Some women are cleaning up the environmental mess beyond the United States' borders as well. One reason for such a global act is the growing recognition that climate change and gender rights are correlated, which has led to several international measures. In 2017, the Gender Action Plan was signed at the annual Conference of the Parties (COP23) as a roadmap to strengthen women's role in climate policy.
According to Johnston, the two areas that are being hit first and worst by the impacts of climate change are the coastal regions of South Asia and Sub-Saharan Africa.
Bangladesh is one of the first countries that will disappear because of the effects of climate change, according to Saber Azam, former United Nations High Commissioner for Refugees representative. Azam has spent time on the ground working with the Rohingya refugees. He cautions others to acknowledge that these people are already stateless because of an ethnic cleansing and, now, are being further displaced by environmental degradation.
Afghanistan, Azam's country of origin, is another country in South Asia that faces environmental catastrophe due to an increasing number of droughts. As riverbeds dry up, women have to travel farther for water. In addition, they face new safety threats along their route, which includes rape, Azam explains.
Azam describes the consequences of an increasing number of droughts for women in Afghanistan.
Azam looks to Africa as the toughest area affected by climate change because of the exponential expansion of the Sahara Desert. During his more than two decades working with the UNHCR, Azam continued to travel back to Africa to plant trees with refugee women in what he refers to as a David-against-Goliath effort.
"Women are at the prime line to do tree plantation," Azam says. "When it comes to a refugee situation or a place affected by crisis, men consider this work indecent to their stature and then only a woman has to do it."
Azam references Rwanda as a place where reforesting has seen successful results.
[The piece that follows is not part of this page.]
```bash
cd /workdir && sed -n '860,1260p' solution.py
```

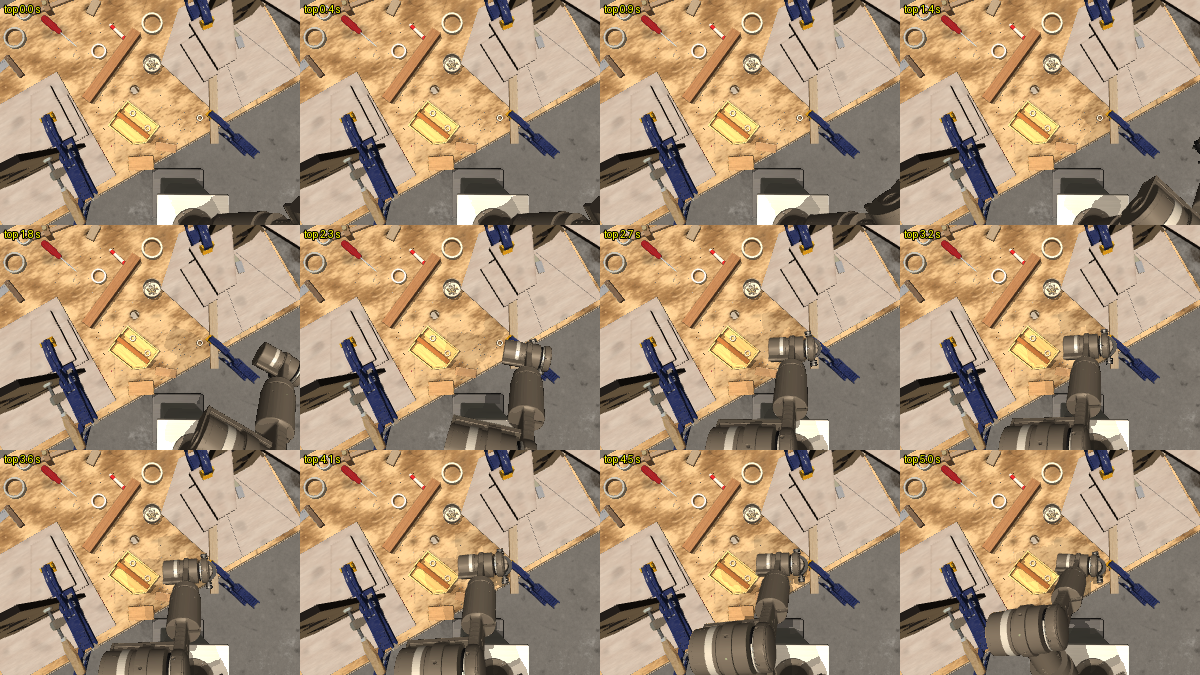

Restocking forests helps to cool the warming planet and protects wildlife by restoring natural habitats, thereby mitigating the effects of climate change. While in many communities, men feel above this work, women do their part to affect everyone, regardless of gender.
Azam recalls a time when he set up a refugee camp in Rwanda, a country known for being environmentally-forward.
Kenya is another country where women are providing for the greater community. Gender inequality, specifically in developing nations, creates a vicious cycle of extreme poverty, which is tragically connected to climate change. As a vehicle to combat this phenomenon, members of the BOMA project, an NGO that empowers women in the drylands of East Africa by implementing a poverty graduation program, teach local women the financial and business skills they need to make them economically resilient in their communities.
"Saving our planet, lifting people out of poverty, advancing economic growth...these are one and the same fight. We must connect the dots between climate change, water scarcity, energy shortages, global health, food security and women's empowerment. Solutions to one problem must be solutions for all."
-Ban Ki-Moon, Secretary General of the United Nations (UN) in an address to the 66th General Assembly.
Women are specifically targeted for this program because studies have found that women tend to reinvest up to 90% of their incomes and resources back into their families and their communities, according to Nicole Mills, director of marketing and communications for the BOMA Project.
In the same manner, society is going to have to invest means back into the planet.
"We're going to have to recognize that we're dependent on this biosphere for our survival. And that were part and parcel. We are nature. It's not that we're living in nature, we are nature and we're doing this to ourselves," Griffin says.